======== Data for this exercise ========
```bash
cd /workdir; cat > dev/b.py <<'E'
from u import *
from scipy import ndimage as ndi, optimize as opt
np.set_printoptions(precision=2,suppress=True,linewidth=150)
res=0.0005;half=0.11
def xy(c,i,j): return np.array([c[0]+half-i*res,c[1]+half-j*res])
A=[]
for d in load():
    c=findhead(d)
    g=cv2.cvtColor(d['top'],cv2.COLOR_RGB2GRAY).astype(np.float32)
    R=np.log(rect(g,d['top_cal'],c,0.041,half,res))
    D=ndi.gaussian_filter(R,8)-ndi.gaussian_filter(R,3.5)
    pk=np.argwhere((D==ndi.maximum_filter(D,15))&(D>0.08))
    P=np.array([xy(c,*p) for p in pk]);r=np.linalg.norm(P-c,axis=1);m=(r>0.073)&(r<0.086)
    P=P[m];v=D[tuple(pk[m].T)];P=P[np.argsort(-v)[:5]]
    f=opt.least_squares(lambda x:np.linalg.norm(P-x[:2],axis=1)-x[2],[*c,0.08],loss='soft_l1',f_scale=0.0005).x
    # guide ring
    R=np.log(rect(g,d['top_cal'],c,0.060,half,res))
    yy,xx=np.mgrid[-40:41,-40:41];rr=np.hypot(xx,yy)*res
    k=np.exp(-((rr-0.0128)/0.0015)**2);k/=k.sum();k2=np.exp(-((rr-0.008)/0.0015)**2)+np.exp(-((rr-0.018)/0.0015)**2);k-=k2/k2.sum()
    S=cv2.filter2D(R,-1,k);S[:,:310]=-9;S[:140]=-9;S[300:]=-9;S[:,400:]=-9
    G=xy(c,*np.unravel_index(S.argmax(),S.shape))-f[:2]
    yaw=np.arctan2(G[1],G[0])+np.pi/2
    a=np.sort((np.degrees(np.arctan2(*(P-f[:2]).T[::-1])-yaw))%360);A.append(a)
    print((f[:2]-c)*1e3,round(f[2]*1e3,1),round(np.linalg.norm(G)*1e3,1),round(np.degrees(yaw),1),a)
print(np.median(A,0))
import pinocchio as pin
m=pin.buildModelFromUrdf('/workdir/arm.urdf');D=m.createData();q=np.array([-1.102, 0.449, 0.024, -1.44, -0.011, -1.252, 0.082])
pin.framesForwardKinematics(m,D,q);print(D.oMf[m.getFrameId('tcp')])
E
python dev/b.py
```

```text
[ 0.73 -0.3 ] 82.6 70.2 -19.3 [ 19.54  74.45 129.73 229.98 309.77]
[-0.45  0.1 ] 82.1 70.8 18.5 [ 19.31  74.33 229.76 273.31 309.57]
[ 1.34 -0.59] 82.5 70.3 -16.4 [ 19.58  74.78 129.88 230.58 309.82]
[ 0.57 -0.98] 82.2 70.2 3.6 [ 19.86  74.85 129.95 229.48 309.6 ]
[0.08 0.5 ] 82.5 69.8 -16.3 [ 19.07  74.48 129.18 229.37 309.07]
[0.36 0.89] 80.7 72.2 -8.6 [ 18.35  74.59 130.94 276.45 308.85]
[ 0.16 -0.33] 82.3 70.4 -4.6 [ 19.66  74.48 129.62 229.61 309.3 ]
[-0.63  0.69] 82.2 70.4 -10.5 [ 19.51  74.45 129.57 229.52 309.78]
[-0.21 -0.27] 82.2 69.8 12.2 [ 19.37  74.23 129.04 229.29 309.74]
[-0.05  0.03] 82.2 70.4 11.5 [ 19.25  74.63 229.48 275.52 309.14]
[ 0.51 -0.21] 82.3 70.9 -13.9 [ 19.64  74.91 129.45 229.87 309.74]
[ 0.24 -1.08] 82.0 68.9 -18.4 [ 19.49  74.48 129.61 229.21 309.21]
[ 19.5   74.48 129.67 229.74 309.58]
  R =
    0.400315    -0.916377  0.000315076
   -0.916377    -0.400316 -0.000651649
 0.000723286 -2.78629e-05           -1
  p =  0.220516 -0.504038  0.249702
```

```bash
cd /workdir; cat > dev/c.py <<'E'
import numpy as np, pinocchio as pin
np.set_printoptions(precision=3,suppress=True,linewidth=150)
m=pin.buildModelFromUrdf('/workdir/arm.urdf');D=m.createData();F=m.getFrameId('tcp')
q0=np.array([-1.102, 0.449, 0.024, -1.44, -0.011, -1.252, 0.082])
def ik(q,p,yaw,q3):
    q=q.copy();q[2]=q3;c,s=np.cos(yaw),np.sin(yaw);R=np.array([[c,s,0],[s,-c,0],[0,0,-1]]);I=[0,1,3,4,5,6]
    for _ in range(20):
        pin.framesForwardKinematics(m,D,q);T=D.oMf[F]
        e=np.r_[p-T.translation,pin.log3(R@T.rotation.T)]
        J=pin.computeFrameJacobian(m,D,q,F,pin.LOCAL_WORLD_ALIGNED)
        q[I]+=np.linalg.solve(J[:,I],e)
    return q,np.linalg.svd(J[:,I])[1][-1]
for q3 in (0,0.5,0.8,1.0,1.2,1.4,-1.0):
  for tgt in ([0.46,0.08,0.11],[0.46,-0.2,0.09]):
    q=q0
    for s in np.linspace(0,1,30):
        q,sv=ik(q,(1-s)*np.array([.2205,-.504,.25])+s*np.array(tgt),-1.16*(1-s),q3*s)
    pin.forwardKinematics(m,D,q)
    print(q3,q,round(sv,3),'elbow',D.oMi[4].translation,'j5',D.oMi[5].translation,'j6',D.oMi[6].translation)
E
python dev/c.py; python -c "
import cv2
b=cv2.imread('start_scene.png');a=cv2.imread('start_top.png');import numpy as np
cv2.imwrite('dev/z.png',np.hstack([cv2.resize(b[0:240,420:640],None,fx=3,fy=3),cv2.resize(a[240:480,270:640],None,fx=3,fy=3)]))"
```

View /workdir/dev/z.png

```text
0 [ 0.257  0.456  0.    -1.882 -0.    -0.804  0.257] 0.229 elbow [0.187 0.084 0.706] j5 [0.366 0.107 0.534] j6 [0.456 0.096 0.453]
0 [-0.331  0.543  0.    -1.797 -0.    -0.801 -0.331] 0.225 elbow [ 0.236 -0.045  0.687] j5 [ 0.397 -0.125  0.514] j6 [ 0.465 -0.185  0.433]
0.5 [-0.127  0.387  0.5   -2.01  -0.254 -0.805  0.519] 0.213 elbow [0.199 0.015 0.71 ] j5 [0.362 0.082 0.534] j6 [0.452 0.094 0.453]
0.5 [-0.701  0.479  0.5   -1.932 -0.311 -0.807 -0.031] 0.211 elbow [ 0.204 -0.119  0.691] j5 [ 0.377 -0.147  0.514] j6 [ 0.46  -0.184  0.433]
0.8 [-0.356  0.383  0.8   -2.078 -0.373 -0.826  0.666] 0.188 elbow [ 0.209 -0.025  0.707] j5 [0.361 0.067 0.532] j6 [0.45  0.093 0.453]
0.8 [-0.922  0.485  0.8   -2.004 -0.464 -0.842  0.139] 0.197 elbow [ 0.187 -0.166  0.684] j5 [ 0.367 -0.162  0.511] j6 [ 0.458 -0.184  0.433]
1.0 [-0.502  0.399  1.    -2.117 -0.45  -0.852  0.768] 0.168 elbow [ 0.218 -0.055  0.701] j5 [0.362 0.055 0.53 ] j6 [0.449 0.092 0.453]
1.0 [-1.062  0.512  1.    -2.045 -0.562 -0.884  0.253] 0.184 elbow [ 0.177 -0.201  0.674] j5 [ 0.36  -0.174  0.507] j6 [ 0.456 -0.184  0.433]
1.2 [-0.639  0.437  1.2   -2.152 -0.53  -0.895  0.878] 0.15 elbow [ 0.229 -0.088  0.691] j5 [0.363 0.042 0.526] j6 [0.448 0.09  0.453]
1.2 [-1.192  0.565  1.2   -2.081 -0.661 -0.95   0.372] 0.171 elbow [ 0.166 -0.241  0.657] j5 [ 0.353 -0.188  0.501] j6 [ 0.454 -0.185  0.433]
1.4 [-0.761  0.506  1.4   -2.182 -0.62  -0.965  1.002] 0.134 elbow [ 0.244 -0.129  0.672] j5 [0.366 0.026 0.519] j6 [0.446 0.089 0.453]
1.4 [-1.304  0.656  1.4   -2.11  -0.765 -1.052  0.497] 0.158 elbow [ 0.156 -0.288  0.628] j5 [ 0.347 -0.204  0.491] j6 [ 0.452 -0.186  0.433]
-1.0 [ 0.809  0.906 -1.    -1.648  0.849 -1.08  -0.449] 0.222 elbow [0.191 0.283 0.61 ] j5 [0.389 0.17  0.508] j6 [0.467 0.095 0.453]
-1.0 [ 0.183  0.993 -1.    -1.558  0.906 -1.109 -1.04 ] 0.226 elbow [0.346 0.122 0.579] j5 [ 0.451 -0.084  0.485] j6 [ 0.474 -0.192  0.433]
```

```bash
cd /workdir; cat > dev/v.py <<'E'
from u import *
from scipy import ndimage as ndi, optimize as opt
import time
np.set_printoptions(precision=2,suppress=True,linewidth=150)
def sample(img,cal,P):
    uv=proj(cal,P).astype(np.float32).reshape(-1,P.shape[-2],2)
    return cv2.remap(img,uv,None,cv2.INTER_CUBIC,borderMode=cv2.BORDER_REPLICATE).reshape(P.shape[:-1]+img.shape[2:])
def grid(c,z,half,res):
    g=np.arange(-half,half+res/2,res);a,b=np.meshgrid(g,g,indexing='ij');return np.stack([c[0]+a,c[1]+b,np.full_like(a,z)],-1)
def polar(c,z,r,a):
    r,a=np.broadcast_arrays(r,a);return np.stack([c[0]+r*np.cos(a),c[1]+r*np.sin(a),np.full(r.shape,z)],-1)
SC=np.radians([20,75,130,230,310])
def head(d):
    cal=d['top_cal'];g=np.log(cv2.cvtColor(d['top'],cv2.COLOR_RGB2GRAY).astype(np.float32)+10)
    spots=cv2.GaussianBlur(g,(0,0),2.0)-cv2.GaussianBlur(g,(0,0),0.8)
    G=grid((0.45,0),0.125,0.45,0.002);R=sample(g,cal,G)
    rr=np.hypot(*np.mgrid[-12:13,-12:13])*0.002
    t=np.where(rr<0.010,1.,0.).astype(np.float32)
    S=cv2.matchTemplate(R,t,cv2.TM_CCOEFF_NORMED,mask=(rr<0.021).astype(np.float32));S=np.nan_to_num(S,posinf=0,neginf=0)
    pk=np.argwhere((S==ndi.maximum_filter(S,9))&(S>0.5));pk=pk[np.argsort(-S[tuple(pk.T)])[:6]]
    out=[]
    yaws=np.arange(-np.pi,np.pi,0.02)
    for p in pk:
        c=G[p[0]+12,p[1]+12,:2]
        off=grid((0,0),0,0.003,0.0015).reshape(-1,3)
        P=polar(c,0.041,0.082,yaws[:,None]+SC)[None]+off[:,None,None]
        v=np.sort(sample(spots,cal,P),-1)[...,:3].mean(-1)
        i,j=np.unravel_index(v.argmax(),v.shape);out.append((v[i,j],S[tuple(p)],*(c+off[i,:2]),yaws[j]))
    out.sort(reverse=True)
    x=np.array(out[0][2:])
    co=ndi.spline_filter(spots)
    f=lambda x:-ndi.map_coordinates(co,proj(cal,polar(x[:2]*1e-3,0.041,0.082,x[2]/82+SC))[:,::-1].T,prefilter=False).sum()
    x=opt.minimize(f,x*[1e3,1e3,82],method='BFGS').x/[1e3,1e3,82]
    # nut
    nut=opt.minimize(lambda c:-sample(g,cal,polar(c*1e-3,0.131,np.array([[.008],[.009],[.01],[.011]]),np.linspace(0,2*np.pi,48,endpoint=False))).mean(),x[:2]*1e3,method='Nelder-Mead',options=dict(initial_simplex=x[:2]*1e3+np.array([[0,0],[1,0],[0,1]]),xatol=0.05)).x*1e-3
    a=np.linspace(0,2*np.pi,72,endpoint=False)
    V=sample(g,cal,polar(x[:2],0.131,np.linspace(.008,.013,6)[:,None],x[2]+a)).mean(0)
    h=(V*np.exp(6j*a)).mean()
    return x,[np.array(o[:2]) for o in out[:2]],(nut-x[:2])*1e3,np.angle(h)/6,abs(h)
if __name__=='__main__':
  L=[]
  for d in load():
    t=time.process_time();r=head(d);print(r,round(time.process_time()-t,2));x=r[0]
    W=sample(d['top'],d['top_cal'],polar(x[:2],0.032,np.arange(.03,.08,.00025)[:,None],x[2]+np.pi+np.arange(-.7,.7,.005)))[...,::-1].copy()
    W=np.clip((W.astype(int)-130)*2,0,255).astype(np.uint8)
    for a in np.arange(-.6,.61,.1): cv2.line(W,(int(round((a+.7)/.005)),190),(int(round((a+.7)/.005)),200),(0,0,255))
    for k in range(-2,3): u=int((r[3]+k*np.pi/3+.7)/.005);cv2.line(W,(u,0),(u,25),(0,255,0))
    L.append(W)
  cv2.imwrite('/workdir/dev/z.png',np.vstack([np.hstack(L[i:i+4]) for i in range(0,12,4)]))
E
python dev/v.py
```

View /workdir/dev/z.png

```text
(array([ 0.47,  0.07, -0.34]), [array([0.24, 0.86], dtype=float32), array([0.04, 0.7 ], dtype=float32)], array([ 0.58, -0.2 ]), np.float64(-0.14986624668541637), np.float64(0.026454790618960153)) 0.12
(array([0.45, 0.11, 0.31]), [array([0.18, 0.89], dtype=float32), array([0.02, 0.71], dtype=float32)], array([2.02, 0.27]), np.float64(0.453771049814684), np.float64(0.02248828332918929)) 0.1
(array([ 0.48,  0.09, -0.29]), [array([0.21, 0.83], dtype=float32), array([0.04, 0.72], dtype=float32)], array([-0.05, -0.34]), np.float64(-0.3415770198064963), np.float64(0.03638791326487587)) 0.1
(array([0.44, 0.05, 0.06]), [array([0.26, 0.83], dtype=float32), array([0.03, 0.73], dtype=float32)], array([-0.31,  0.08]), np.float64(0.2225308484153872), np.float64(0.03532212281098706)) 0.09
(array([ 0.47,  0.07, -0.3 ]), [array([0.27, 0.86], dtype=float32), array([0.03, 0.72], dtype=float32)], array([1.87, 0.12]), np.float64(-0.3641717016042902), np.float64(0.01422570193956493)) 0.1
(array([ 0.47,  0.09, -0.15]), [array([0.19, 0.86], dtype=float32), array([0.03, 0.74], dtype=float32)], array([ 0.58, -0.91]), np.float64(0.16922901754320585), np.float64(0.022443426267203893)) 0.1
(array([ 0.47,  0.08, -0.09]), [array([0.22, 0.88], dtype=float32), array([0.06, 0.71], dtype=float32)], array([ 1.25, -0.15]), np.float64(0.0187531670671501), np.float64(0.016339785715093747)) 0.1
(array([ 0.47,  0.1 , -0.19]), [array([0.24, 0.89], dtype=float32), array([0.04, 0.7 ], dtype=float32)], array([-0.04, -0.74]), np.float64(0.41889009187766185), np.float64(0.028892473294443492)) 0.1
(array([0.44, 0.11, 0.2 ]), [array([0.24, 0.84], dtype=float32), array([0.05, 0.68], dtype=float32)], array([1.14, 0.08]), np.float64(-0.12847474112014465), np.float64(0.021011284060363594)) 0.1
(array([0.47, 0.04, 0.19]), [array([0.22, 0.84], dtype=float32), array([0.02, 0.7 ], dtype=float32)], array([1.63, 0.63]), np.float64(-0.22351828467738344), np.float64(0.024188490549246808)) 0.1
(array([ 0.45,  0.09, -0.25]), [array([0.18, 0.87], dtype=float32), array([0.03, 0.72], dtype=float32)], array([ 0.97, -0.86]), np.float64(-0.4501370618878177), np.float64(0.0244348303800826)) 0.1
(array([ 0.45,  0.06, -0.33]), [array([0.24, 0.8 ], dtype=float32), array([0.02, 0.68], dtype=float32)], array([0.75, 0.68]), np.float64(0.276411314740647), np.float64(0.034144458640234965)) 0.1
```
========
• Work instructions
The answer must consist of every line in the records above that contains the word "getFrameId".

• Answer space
pin.framesForwardKinematics(m,D,q);print(D.oMf[m.getFrameId('tcp')])
m=pin.buildModelFromUrdf('/workdir/arm.urdf');D=m.createData();F=m.getFrameId('tcp')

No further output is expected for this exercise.